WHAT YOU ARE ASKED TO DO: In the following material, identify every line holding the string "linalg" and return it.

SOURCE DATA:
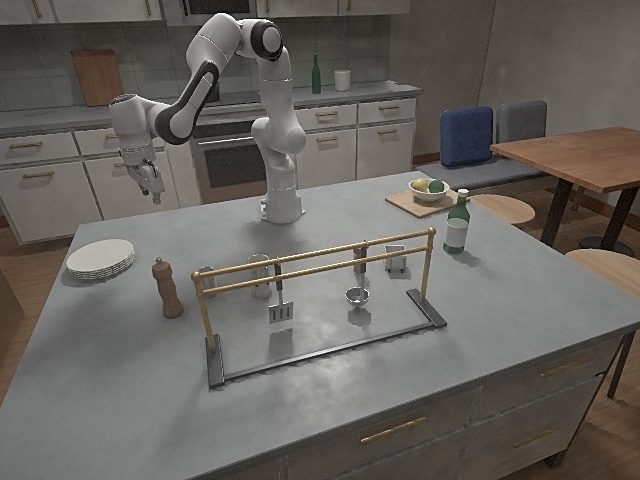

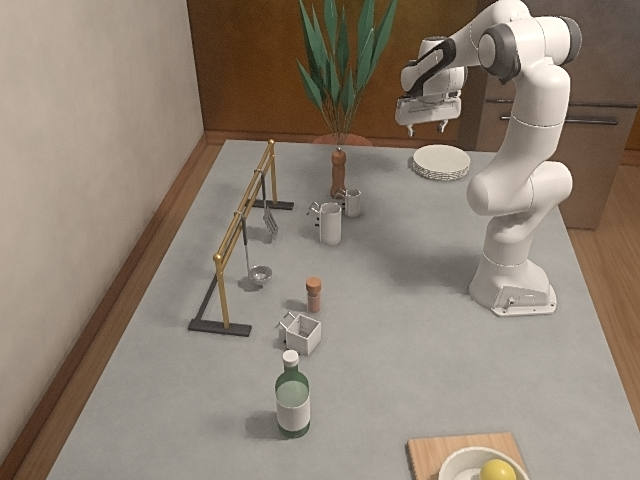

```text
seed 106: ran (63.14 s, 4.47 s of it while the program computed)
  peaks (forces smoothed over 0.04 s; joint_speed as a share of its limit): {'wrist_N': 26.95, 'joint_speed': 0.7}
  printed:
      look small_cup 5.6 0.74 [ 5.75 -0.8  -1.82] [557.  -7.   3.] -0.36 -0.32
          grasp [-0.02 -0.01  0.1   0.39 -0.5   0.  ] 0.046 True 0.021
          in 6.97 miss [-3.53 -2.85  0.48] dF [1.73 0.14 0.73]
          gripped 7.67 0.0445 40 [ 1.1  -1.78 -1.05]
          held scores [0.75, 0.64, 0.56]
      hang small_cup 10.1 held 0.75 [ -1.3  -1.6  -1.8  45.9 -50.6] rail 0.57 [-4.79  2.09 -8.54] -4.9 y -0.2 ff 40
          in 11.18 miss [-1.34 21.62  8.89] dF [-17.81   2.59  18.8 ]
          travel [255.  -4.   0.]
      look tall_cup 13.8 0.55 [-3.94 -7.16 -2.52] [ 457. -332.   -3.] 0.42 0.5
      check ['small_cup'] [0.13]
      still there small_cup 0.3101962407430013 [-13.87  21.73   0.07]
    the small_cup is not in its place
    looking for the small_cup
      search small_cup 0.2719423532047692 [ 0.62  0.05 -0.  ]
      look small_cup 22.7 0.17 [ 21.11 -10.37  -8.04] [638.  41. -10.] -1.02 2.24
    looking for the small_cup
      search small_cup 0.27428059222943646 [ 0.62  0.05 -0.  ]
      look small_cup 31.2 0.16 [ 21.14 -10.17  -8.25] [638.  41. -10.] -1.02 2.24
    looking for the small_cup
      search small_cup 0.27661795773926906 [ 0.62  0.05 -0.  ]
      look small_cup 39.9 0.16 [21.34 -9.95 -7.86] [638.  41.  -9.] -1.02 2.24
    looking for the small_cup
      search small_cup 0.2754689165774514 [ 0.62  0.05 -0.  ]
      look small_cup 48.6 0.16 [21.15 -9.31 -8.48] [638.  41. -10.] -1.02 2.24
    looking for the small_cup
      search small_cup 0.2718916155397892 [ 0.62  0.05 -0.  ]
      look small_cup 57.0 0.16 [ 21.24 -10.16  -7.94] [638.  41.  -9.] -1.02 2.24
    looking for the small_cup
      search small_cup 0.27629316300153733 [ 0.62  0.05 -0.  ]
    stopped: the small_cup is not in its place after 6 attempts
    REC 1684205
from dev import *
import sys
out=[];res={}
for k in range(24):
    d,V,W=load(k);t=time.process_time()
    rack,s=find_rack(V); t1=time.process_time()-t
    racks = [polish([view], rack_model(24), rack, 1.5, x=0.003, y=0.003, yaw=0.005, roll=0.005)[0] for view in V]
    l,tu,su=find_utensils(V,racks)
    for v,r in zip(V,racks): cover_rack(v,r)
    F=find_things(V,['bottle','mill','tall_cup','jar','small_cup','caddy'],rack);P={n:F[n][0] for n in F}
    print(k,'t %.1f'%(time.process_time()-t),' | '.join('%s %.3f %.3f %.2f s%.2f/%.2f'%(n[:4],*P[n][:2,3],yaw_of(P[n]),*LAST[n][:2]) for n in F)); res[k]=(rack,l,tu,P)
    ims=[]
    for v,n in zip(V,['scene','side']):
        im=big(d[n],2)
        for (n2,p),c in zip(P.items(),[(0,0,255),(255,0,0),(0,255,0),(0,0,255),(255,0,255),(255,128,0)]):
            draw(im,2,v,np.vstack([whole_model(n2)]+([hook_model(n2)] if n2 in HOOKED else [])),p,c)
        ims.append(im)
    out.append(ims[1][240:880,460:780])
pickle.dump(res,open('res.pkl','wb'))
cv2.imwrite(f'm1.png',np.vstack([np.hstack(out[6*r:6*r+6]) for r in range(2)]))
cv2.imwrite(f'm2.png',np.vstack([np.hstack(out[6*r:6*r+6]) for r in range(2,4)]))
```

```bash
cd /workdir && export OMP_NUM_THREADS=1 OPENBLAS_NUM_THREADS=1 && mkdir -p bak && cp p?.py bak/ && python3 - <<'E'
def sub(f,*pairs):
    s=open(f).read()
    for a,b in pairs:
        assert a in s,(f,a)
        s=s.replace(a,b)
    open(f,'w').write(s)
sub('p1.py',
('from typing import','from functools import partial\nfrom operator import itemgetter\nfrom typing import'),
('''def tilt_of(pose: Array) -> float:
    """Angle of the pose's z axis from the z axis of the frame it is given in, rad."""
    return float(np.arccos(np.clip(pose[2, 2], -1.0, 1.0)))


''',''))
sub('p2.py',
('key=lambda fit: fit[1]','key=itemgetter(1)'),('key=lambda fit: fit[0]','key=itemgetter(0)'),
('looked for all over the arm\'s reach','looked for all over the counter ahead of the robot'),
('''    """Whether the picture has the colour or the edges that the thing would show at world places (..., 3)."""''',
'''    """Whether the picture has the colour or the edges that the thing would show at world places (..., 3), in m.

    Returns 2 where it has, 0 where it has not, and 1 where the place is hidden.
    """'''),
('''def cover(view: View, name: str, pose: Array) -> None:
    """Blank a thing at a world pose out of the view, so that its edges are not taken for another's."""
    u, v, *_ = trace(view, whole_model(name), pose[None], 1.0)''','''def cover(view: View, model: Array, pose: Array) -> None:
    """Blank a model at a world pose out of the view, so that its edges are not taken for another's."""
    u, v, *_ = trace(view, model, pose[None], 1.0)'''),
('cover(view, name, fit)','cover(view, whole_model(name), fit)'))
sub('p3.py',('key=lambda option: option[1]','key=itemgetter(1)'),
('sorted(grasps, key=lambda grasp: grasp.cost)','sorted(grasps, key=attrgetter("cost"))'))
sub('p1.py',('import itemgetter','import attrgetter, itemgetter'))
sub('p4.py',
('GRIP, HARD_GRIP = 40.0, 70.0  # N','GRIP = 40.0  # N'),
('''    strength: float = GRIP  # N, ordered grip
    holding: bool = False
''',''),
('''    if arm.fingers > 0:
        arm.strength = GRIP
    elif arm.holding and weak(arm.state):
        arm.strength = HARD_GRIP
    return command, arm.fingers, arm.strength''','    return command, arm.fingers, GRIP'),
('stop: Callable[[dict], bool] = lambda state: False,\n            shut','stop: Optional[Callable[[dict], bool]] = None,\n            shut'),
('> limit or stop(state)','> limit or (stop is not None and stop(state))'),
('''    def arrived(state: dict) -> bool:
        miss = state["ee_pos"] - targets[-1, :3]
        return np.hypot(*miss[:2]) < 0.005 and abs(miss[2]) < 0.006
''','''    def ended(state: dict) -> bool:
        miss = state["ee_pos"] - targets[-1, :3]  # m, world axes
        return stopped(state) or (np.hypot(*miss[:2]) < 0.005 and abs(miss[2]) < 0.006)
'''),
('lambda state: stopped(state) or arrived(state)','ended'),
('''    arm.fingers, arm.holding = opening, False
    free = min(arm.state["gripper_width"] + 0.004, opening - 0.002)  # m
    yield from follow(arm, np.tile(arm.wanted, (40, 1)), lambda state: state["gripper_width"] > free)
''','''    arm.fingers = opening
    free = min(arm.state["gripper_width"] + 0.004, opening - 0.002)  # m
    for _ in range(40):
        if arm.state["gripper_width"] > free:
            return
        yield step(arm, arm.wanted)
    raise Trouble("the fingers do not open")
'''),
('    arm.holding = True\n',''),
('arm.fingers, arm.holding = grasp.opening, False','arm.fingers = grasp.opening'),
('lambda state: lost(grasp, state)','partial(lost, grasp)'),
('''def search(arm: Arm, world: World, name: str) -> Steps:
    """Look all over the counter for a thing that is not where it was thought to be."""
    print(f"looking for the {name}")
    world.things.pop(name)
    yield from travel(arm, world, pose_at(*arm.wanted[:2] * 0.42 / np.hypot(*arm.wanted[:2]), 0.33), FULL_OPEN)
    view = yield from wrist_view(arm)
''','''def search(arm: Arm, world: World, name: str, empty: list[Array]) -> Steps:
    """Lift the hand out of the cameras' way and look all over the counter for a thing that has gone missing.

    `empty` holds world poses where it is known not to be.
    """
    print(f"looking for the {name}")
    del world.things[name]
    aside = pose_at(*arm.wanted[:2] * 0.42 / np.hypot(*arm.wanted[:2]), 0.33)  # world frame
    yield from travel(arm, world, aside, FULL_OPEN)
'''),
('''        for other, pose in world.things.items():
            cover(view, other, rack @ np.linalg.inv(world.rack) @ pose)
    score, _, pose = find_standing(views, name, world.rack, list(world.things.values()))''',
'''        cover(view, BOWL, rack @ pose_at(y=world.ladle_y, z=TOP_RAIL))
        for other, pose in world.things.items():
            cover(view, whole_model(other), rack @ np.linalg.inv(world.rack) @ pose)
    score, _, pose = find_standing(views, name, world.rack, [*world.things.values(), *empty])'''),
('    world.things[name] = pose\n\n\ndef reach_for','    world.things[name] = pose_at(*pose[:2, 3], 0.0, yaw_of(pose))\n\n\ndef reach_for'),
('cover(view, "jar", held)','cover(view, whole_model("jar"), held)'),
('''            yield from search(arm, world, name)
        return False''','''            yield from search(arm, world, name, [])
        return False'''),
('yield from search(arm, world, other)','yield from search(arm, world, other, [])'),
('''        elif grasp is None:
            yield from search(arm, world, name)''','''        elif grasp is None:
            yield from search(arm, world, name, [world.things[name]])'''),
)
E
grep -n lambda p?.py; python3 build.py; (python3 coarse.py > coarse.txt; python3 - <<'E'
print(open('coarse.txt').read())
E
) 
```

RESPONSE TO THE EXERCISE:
            cover(view, other, rack @ np.linalg.inv(world.rack) @ pose)
            cover(view, whole_model(other), rack @ np.linalg.inv(world.rack) @ pose)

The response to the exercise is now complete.